Corporate Crisis Management in the Age of Social Media: How FTX Missed its Chance
The collapse of FTX may seem to be a crypto story, but it is simply another tale about the risks of lax corporate culture and the importance of effective regulatory policy, whether it involves traditional financial instruments such as a stock or innovative ones such as a crypto token. Yet, FTX does more than just show how dangerous it is for businesses to conduct financial transactions without proper risk management and control systems in place; it also emphasizes the need for effective crisis management, especially in the age of social media.
Since its inception in 2018, FTX has quickly risen to become one of the world's largest centralized cryptocurrency exchanges, thanks to the support of some of the world's top investors and the unusual charisma of its CEO, MIT prodigy graduate Sam Bankman-Fried (commonly known as SBF).

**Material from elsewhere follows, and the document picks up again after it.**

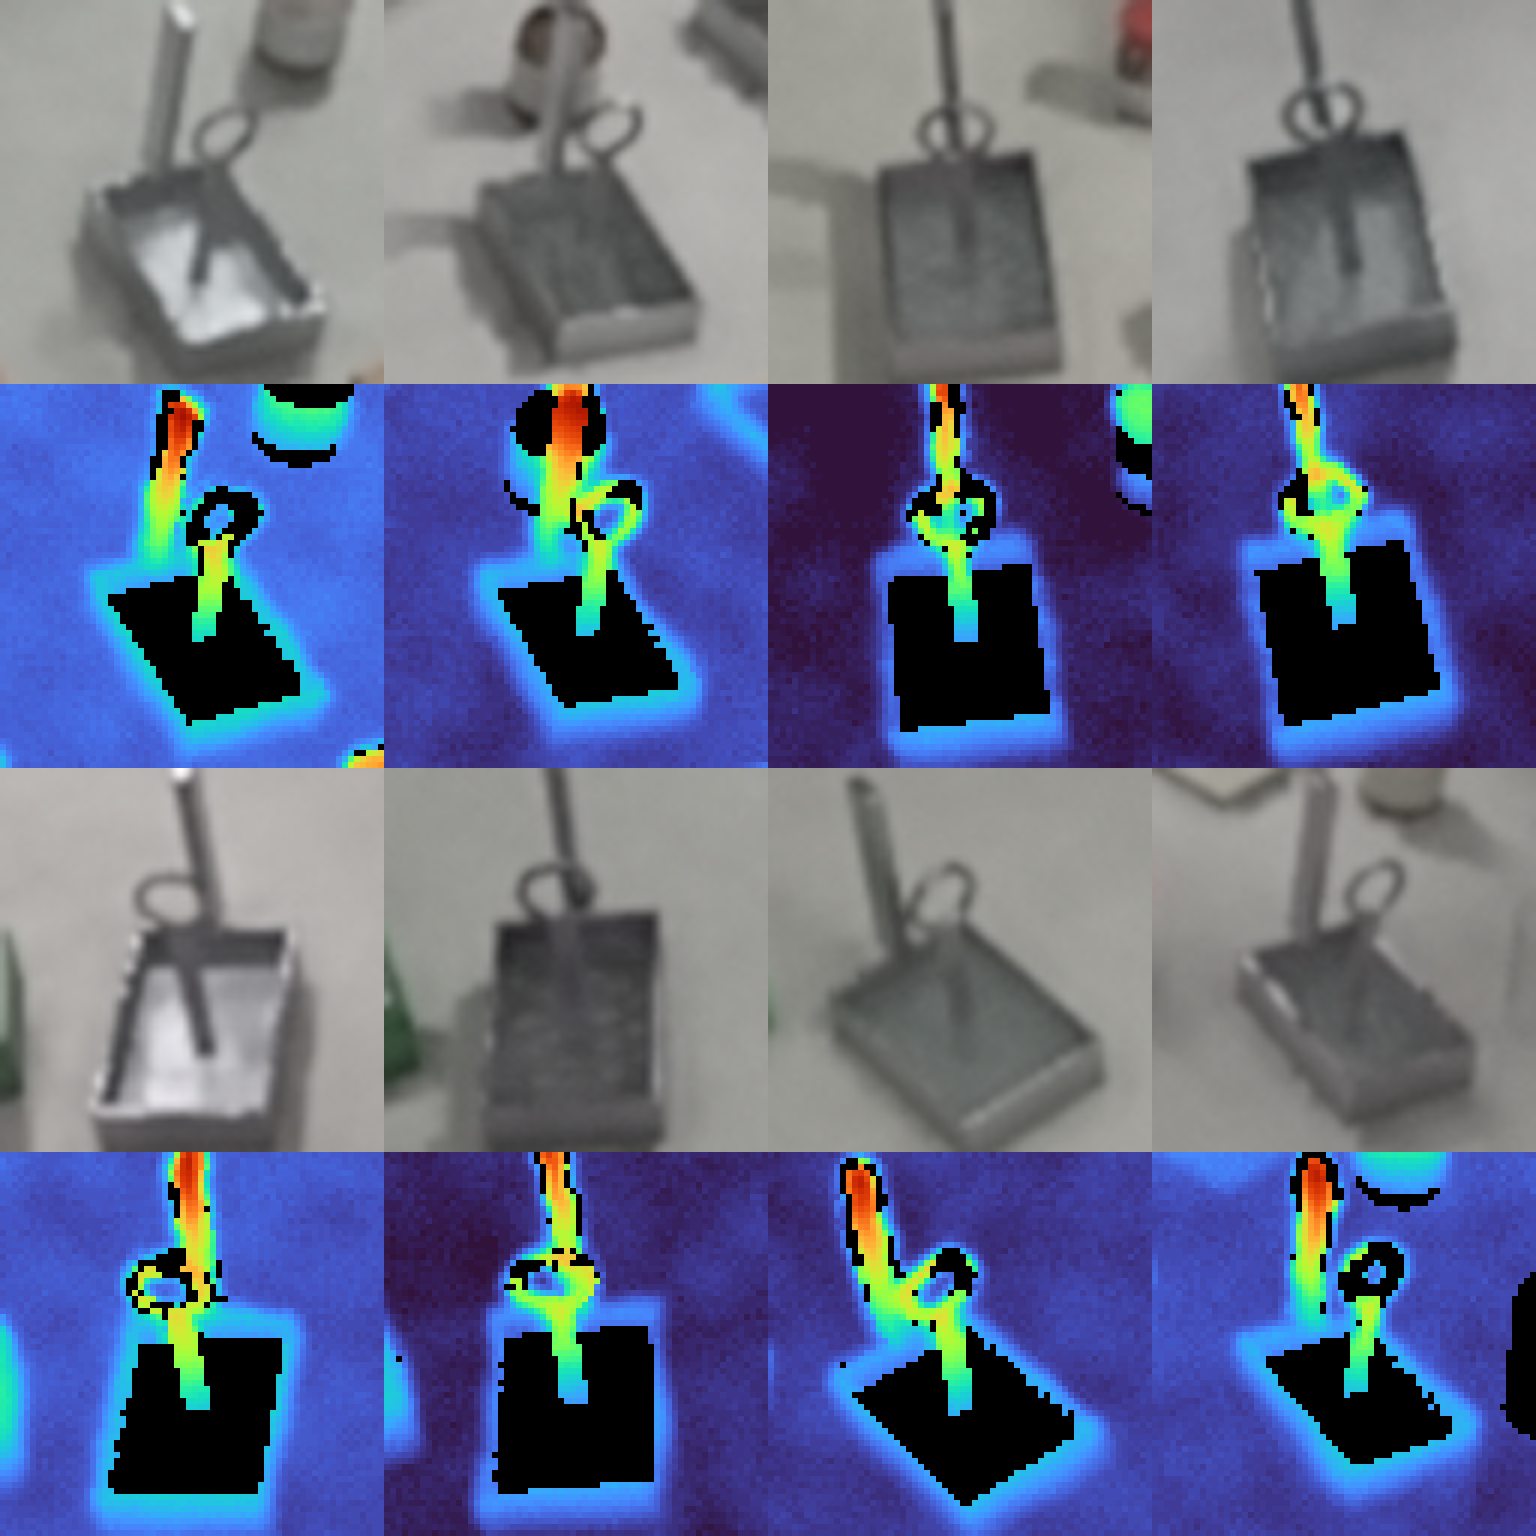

In early November 2022, however, it all came crashing down after a news article cast doubt on the financial stability of Alameda, an associated entity that had invested heavily in FTT, a cryptocurrency developed by FTX. The release of Alameda's balance sheet sparked significant panic in the cryptocurrency community, with investors scrambling to withdraw their funds from FTX, which eventually led to SBF stepping down as company CEO and FTX filing for Chapter 11 bankruptcy. A month later, both criminal and SEC fraud charges were brought against top executives of FTX and Alameda for allegedly misappropriating customers’ funds.

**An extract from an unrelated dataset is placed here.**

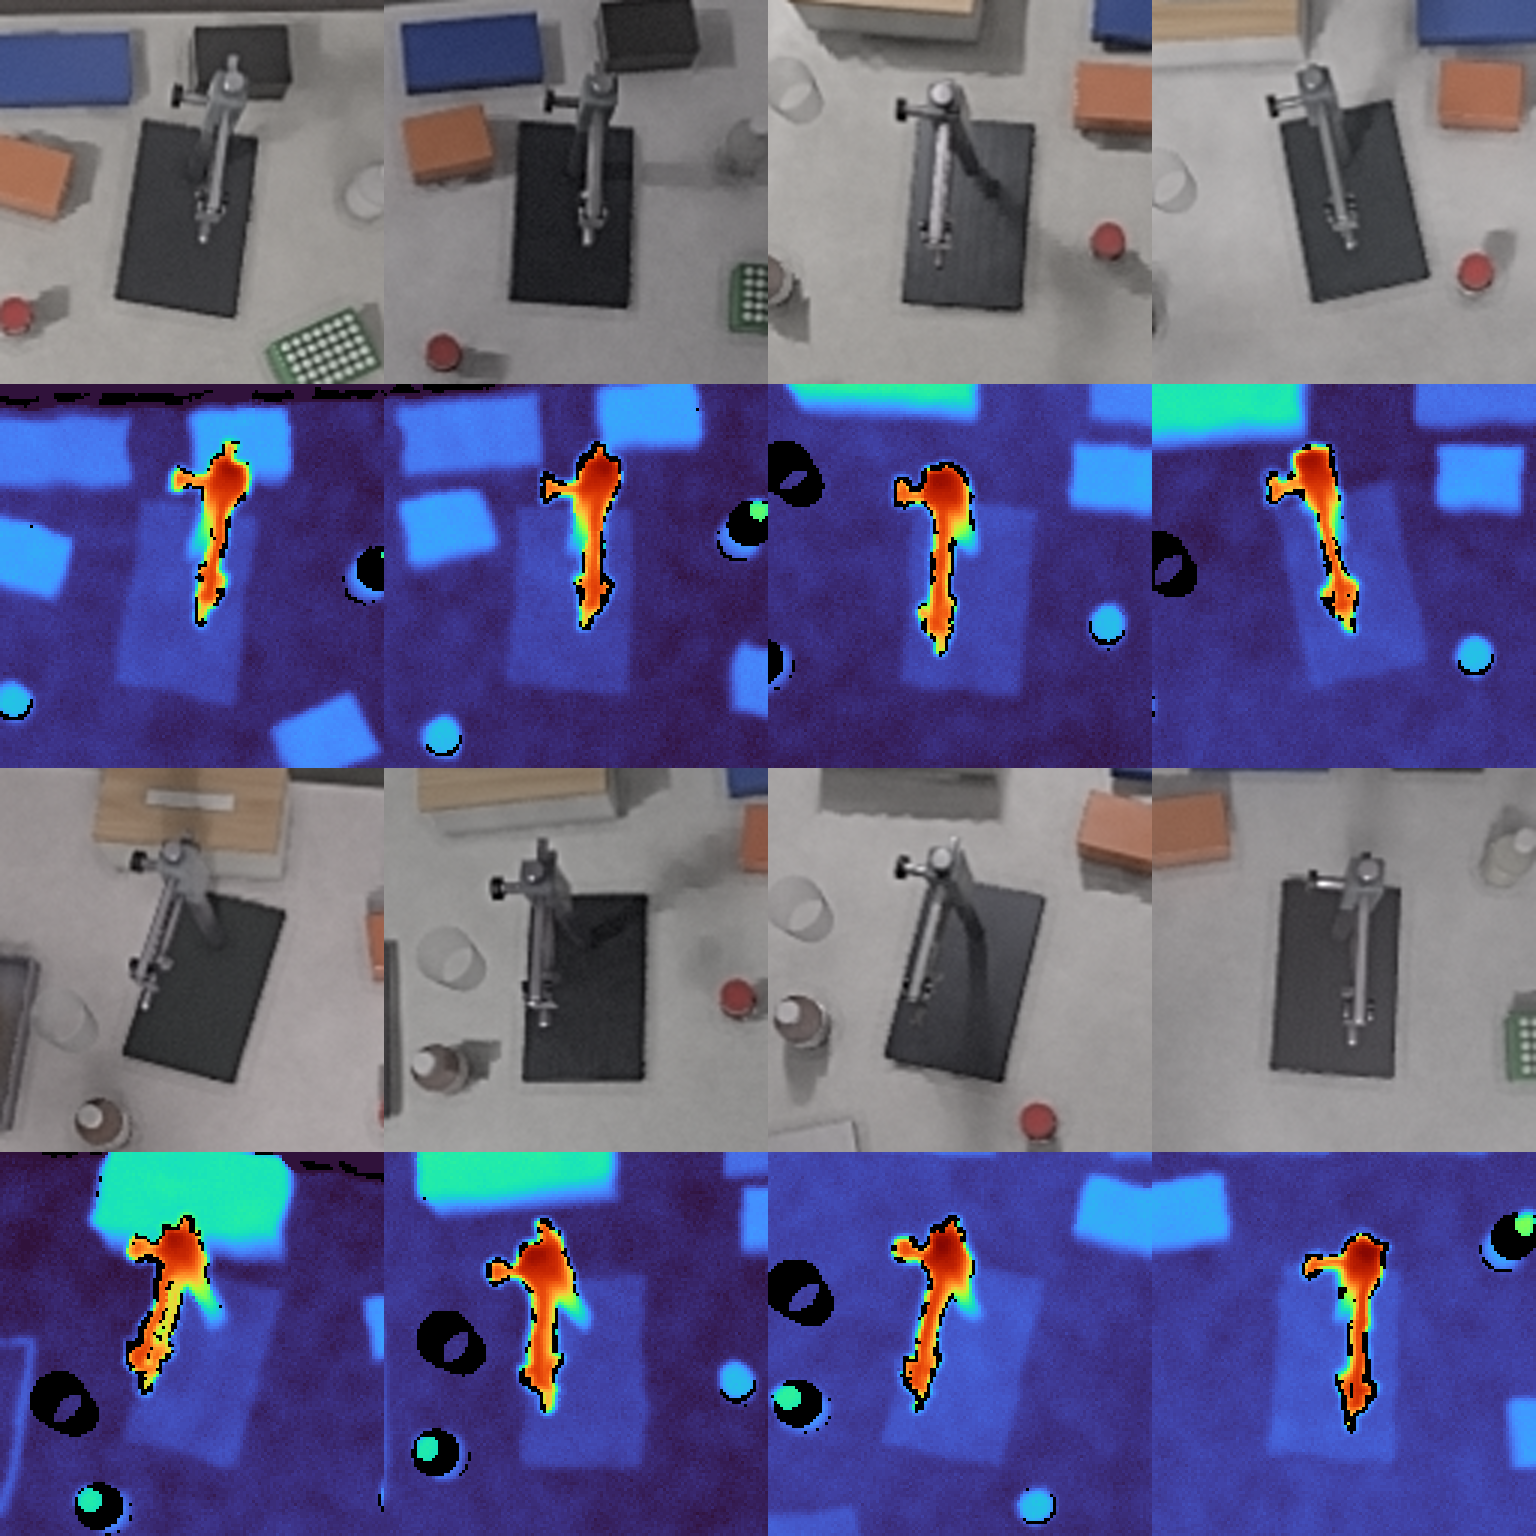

One of the most remarkable aspects of this crisis, and almost as surprising as the alarming claims themselves, has been the lightning-fast pace at which it has unfolded. The market learned about FTX's liquidity issue, SBF resigned as CEO, and FTX filed for bankruptcy all within a span of 10 days. A month later, investors were receiving live updates as federal investigators charged SBF with securities fraud and other serious crimes.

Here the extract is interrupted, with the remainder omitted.